From this viewpoint, the compulsory subject of this course unit provides a theoretical and practical view that will enable students to find out about techniques, methodologies and audiovisual and multimedia communication standards, develop 3D graphical models and animations and design and develop interaction mechanisms in 3D virtual environments.

For their part, the optional subjects in the course unit aim to complete the interactive systems and services picture.
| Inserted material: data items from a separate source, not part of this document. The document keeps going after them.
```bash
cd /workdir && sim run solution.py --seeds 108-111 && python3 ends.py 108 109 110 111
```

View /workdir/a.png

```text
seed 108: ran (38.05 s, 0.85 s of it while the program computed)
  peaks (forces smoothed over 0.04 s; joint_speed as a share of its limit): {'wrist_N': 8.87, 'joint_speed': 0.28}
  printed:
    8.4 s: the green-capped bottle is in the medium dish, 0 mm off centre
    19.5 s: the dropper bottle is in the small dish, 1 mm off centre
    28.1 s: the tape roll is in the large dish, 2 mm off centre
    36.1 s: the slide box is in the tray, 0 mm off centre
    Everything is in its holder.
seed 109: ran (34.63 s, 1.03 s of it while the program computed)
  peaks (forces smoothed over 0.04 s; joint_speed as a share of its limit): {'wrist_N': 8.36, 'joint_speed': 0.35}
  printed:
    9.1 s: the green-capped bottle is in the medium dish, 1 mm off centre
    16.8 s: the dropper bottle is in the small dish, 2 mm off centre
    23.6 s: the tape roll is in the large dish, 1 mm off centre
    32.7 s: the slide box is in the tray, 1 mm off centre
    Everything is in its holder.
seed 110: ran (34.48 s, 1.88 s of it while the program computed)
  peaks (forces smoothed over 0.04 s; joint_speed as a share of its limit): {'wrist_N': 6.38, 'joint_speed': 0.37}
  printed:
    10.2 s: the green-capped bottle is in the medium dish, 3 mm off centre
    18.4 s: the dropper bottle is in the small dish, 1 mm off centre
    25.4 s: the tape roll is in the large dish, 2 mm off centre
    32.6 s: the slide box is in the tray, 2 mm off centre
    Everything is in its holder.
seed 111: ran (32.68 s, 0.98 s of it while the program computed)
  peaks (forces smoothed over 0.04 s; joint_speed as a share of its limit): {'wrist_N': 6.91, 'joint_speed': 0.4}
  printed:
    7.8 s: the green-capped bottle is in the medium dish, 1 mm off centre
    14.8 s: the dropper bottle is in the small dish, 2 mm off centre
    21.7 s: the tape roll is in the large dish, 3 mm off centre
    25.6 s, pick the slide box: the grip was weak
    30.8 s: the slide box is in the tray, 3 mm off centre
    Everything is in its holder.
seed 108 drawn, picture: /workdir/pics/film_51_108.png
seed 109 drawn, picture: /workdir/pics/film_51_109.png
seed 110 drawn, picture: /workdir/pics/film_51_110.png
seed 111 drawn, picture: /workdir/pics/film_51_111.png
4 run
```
On the one hand, they cover basic concepts required by any specialist in this area, such as surface modelling and fractals, dynamic systems and chaos, used, for example, to generate 3D scenarios.

On the other hand, they detail the design and construction of systems that are heavily dependent on interaction, such as web systems, analysed from the viewpoint of accessibility; voice-mediated interaction systems, ranging from voice recognition to speech synthesis; and mobile devices, covering both mobile and wireless technology and mobile platforms.

Embedded, Ubiquitous and Mobile Systems 

An embedded system is a computer system that is physically part of a larger engineered system that it supervises or controls.

Embedded systems are built into a host of applications ranging from consumer electronics to the control of complex industrial processes.

They are present in almost all facets of society like mobile telephones, cars, traffic control, spacecraft, automated manufacturing processes, energy production, aircraft, etc.

Also, the upsurge of embedded system is on the increase, as more and more machines are manufactured with built-in computer-controlled systems.

A familiar example is the automobile industry, as a mid-range car today includes twenty-odd such gadgets (ABS, airbag, etc).

Another everyday example are new-generation household appliances that have built-in embedded controllers and timers. Nowadays embedded systems have many more applications than conventional or general-purpose computer systems.

This difference is set to grow steadily due mainly to the high growth rate of automation in almost all walks of life. This means that this subject is of primary importance in the training of an informatics engineer.